Cell--cell communication (CCC) is commonly inferred from ligand--receptor co-expression, an associational paradigm that cannot distinguish causal signaling from shared regulation or confounding. We propose MR-CCC, a Bayesian Mendelian randomization framework that uses cis-eQTLs as instruments for ligand and receptor expression and explicitly models receptor-modulated ligand effects through an interaction term, so the causal effect of a ligand can vary with receptor abundance. A spike--and--slab prior yields posterior inclusion probabilities quantifying evidence for causal signaling, and an efficient Gibbs sampler provides scalable inference. Benchmarked against naive regression, MVMR, and MR-BMA, MR-CCC controls false discoveries under confounding while retaining high power, and uniquely estimates both the ligand main and receptor-modulated interaction effects. Applied to the OneK1K NK cells $\to$ monocytes axis, MR-CCC identifies eight discoveries across GABA, interferon, interleukin, and prostaglandin signaling, including a stoichiometry-dependent dissociation of the two IL-18 receptor chains and co-discovery of both obligate IFN-$\gamma$ receptor subunits.

Editorial analysis

A structured set of objections, weighed in public.

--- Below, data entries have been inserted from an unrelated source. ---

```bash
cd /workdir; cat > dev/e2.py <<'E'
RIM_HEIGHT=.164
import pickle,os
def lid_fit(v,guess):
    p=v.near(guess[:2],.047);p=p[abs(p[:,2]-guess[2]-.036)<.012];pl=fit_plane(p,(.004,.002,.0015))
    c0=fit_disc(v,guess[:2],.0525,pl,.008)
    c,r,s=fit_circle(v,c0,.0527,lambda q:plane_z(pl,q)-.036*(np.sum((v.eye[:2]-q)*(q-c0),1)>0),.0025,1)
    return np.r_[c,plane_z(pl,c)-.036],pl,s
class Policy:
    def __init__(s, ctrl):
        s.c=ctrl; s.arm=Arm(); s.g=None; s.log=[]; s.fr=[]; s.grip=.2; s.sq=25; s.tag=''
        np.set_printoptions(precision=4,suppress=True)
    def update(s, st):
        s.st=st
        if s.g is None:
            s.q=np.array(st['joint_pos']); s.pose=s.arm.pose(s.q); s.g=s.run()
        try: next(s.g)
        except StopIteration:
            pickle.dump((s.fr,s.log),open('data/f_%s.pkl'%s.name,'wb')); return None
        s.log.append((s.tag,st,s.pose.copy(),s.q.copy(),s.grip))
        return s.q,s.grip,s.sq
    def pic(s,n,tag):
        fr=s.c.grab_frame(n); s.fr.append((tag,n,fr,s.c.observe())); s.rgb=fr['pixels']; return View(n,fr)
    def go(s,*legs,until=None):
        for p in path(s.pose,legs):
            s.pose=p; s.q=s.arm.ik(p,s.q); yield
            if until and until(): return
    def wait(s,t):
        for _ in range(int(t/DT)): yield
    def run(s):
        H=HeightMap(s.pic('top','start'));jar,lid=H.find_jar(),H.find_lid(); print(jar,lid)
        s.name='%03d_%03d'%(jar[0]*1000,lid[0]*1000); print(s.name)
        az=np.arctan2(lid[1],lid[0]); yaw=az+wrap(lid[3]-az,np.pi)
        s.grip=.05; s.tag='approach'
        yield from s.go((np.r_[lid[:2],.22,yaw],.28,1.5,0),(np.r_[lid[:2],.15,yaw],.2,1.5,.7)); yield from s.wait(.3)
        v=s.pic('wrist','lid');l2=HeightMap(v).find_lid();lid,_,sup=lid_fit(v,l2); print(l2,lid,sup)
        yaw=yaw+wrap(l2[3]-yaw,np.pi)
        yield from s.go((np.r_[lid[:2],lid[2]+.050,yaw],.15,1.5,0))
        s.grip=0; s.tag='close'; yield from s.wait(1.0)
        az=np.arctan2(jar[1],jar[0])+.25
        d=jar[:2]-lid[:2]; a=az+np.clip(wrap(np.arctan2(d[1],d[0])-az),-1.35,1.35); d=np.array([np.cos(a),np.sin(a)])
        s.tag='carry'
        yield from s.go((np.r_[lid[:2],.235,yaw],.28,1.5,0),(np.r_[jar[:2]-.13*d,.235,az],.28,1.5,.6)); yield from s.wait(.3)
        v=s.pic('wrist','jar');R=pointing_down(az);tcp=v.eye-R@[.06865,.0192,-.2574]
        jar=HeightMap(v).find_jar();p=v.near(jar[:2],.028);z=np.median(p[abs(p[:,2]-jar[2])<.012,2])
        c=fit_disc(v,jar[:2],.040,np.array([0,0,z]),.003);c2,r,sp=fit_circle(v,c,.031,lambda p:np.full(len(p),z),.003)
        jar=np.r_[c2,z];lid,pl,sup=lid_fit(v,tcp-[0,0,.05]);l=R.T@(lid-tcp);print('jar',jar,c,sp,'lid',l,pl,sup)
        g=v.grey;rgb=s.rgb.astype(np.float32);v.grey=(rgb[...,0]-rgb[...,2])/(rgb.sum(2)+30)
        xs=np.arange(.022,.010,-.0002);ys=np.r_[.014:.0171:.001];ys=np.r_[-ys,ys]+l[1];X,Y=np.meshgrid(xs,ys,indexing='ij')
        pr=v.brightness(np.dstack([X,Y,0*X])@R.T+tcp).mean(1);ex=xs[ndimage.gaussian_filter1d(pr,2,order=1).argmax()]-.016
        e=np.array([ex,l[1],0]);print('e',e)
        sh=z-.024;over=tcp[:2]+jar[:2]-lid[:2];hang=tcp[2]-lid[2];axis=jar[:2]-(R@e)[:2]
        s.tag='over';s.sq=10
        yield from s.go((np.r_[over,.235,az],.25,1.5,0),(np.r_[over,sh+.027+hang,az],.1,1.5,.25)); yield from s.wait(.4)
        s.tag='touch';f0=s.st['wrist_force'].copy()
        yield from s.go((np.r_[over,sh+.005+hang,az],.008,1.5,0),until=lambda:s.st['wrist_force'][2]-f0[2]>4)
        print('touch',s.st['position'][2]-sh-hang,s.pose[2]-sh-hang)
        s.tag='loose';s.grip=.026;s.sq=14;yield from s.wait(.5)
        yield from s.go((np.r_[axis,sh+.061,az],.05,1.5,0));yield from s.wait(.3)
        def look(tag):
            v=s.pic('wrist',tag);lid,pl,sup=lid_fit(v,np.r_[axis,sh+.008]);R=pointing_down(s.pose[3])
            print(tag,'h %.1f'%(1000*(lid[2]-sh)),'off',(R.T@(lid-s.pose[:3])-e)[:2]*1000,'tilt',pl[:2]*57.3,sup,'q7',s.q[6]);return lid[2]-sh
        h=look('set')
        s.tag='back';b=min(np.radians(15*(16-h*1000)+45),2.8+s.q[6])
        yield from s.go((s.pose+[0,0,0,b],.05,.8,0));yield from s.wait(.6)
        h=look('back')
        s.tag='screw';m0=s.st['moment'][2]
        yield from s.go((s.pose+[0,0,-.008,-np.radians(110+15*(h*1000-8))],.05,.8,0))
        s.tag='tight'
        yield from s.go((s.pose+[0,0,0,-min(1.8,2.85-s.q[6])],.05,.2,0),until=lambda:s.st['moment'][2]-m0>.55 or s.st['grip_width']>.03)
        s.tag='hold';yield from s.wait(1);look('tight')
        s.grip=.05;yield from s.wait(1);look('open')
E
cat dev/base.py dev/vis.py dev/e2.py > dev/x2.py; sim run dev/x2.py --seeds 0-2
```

Desk editor's note, referee report, simulated authors' rebuttal, and a circularity audit. Tearing a paper down is the easy half of reading it; the pith above is the substance, this is the friction.

Referee Report

3 major / 2 minor

Summary. The paper proposes MR-CCC, a Bayesian Mendelian randomization framework for inferring causal cell-cell communication (CCC). It treats cis-eQTLs as instruments for ligand and receptor expression, introduces an interaction term to allow the ligand effect to be modulated by receptor abundance, uses a spike-and-slab prior to obtain posterior inclusion probabilities (PIPs) for causal signaling, and employs an efficient Gibbs sampler. The method is benchmarked in simulations against naive regression, MVMR, and MR-BMA, claiming improved false-discovery control under confounding while preserving power and uniquely recovering both main and interaction effects. In an application to the OneK1K NK-cell-to-monocyte axis, it reports eight discoveries across GABA, interferon, interleukin, and prostaglandin pathways, including stoichiometry-dependent dissociation of IL-18 receptor chains and joint detection of both IFN-γ receptor subunits.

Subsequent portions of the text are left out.